Bitcoin pulls back from the upper border of its ascending channel on Powell’s FOMC final day, with a daily bearish MACD cross confirmed and the price falling towards key SMA support. This article explains what the daily chart indicates, where the price could go next, and why the Fed’s transition to incoming Chairman Kevin Warsh adds a new layer of uncertainty.
summary
- Bitcoin is trading at $75,834 on April 29, down 0.67% during the session, as a daily bearish MACD crossover confirms a momentum shift.
- The price has pulled back from the upper border of the ascending channel and is now pressing the 20 SMA at $75,685 as immediate support.
- If the 20 SMA fails, the next floor is at the 50 SMA near $72,082; A confirmed close above $80,000 invalidates the bearish setup.
Bitcoin (Bitcoin) is trading at $75,834 on April 29, down 0.67% on the day, having reached a high of $77,904 before sellers reasserted control ahead of the Fed’s interest rate decision. The pullback comes as Jerome Powell holds his final FOMC press conference before his term ends on May 15, and with the daily MACD chart turning negative for the first time in several weeks, suggesting that the momentum that propelled April’s 21% rebound is beginning to wane.
MACD daily bearish crossover at descending channel resistance
The daily chart shows that Bitcoin is moving between two overlapping structures. The upward channel from the February lows near $59,000, defined by two parallel blue trend lines, remains intact and has defined the entire recovery through April. However, a broader down channel formed by two red trend lines extending from the February highs near $85,000 is capping the overall recovery, with the 200 SMA at $84,423 within this upper boundary as key overall resistance.

The price tested the upper area of the ascending channel near $78,000 on April 28, then pulled back sharply, producing a current session high of $77,904 before sliding to $75,834 at the time of writing. The important technical development on the daily chart for today is the MACD indicator. The MACD line reads at 1,650.21, the signal line at 1,815.33, and the histogram at -165.13, confirming a bearish crossover on the daily time frame. Cryptocurrency analyst Michael van de Poppe He said On
Key levels: support, resistance and price targets
Immediate support is the 20 simple moving average at $75,685, which is the price it is currently putting pressure on. A daily close below it removes the first dynamic buffer and puts the 50 SMA at $72,082 and the 100 SMA at $72,659 under focus, both of which are converging into a narrow block near the $72,000 to $73,000 region which analysts identify as the lower limit of an upward channel. A confirmed close below $72,000 would break the upward channel structure and open a retest of the $65,000 to $68,000 range, where heavy on-chain accumulation occurred throughout the Iran-led correction in Q1 2026.

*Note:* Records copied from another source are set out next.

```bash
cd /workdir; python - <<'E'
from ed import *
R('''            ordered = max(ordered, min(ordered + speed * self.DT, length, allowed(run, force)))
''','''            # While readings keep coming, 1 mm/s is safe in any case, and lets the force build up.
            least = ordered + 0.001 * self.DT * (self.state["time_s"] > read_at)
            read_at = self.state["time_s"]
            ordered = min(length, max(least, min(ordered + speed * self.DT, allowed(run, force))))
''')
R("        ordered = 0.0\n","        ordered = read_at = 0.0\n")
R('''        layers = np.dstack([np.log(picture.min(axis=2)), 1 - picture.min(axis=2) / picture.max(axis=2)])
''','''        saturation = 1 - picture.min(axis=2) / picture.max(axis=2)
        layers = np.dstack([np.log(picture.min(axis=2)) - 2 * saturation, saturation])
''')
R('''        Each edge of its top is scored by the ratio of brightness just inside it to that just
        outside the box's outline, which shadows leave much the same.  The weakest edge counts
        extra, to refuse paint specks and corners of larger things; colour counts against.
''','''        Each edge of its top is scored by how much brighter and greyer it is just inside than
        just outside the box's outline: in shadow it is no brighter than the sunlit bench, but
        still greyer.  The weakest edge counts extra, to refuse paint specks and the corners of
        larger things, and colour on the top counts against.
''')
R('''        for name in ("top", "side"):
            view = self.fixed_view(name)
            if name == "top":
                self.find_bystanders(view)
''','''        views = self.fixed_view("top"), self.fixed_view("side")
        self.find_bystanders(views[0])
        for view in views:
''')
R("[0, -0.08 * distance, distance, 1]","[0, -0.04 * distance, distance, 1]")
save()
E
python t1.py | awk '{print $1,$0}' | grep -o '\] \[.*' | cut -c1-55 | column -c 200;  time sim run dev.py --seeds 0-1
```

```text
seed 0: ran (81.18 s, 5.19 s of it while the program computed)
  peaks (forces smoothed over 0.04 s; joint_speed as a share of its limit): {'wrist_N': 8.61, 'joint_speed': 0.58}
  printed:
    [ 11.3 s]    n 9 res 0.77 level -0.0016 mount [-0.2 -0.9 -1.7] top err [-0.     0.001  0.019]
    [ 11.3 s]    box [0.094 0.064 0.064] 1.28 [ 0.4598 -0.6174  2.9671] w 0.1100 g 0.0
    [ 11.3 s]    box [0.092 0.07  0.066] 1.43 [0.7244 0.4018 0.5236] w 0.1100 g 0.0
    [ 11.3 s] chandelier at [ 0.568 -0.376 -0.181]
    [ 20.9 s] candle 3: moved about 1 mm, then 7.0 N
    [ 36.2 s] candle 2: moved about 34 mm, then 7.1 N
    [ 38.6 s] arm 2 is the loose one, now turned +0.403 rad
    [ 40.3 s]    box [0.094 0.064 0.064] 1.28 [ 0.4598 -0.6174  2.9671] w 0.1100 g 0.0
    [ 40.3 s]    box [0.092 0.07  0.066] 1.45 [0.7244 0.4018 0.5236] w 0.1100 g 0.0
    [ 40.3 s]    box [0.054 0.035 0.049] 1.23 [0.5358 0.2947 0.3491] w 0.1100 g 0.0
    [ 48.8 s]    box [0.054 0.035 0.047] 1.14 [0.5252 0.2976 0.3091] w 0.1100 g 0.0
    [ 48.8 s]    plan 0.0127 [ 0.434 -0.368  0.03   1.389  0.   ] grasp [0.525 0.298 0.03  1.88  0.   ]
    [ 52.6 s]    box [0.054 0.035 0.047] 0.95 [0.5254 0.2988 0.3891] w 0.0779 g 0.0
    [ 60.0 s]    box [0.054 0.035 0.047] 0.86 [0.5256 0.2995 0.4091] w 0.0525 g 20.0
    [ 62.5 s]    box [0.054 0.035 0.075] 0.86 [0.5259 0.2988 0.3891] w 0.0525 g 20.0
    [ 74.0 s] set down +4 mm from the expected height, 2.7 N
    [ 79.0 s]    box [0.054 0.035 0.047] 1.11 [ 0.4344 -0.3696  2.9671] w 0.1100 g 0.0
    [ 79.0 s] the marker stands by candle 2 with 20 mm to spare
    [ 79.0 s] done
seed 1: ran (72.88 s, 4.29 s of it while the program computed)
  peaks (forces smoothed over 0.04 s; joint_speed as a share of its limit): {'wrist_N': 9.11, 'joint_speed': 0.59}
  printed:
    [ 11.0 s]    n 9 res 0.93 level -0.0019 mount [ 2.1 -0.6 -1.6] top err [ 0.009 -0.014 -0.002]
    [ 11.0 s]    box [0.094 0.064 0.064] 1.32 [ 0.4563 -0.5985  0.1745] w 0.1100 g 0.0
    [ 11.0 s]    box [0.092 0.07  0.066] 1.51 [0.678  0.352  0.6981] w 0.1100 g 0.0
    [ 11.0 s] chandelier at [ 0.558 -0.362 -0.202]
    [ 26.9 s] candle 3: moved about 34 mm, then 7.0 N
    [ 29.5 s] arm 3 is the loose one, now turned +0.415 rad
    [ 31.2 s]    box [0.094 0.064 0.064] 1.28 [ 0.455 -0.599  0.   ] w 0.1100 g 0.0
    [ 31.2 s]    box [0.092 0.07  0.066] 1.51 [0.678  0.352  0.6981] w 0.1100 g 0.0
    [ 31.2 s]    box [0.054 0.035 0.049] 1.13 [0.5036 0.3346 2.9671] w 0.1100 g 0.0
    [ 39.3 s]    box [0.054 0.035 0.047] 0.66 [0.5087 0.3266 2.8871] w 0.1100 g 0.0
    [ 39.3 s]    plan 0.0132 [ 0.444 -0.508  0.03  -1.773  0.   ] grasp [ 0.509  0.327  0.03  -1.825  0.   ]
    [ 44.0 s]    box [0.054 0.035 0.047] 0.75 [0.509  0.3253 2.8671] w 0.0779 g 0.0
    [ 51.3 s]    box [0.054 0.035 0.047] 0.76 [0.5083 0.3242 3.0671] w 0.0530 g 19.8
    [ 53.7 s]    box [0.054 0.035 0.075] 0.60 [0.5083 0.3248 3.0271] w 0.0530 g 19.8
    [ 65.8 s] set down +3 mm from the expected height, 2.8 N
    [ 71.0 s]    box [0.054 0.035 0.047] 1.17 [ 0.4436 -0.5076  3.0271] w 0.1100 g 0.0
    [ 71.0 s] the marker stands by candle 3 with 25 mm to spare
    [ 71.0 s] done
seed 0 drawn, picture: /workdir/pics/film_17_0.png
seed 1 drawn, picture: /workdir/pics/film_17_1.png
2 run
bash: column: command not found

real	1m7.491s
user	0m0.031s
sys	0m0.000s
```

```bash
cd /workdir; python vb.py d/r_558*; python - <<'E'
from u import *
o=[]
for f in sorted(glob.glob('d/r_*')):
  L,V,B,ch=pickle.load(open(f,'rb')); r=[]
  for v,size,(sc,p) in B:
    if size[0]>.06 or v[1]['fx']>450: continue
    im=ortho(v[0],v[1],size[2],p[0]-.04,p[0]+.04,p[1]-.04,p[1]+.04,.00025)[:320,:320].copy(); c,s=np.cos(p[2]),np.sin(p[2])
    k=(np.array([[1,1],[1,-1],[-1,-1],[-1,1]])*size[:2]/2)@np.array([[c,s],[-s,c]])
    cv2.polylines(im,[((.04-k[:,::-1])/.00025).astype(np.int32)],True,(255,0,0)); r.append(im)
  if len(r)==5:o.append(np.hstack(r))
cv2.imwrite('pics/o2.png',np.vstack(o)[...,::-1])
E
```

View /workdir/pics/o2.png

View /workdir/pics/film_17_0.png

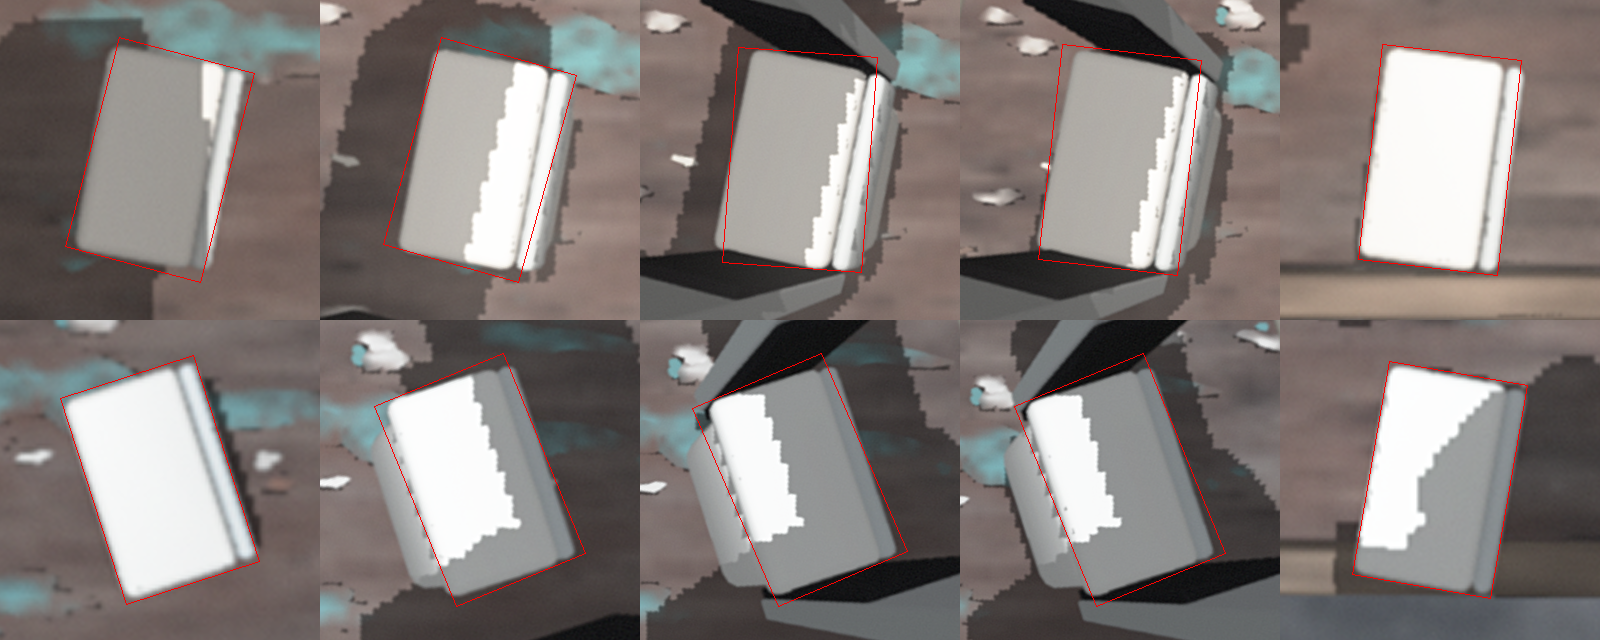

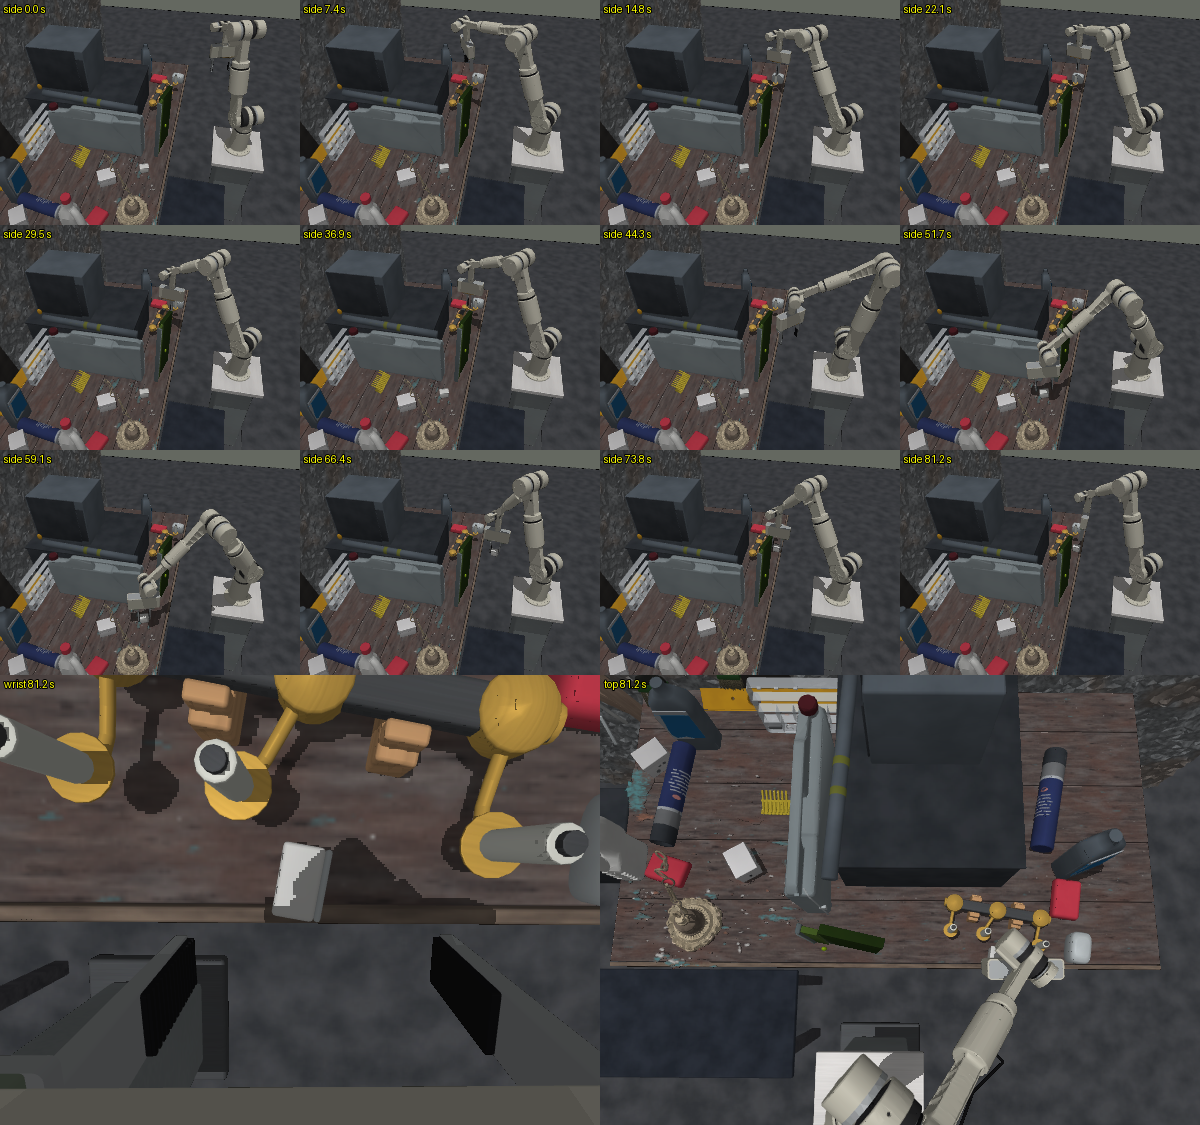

On the upside, $80,000 remains the key resistance level and bullish case target that would negate the current bearish MACD reading. Above it, the 200 SMA at $84,423 and the upper limit of the descending red channel represent the overall level that the bulls must cross for a confirmed structural trend reversal. A confirmed daily close above $80,000 in volume would shift the near-term bias back toward neutral.
ETF flows and derivatives context
According to data tracked by crypto.newsBitcoin exchange-traded funds recorded $89.68 million in net outflows on April 28, breaking an eight-day streak of inflows that totaled $2.43 billion. Bitcoin fell after eight of the last nine FOMC meetings within 48 hours of the decision, according to the data Published by Vimixwith the pattern being led by traders unwinding long positions before the event rather than by the price decision itself. The current setup, where BTC entered the FOMC at a 21% rally in April with the Fear and Greed Index near 40, closely mirrors the previous settings that produced the largest post-meeting declines.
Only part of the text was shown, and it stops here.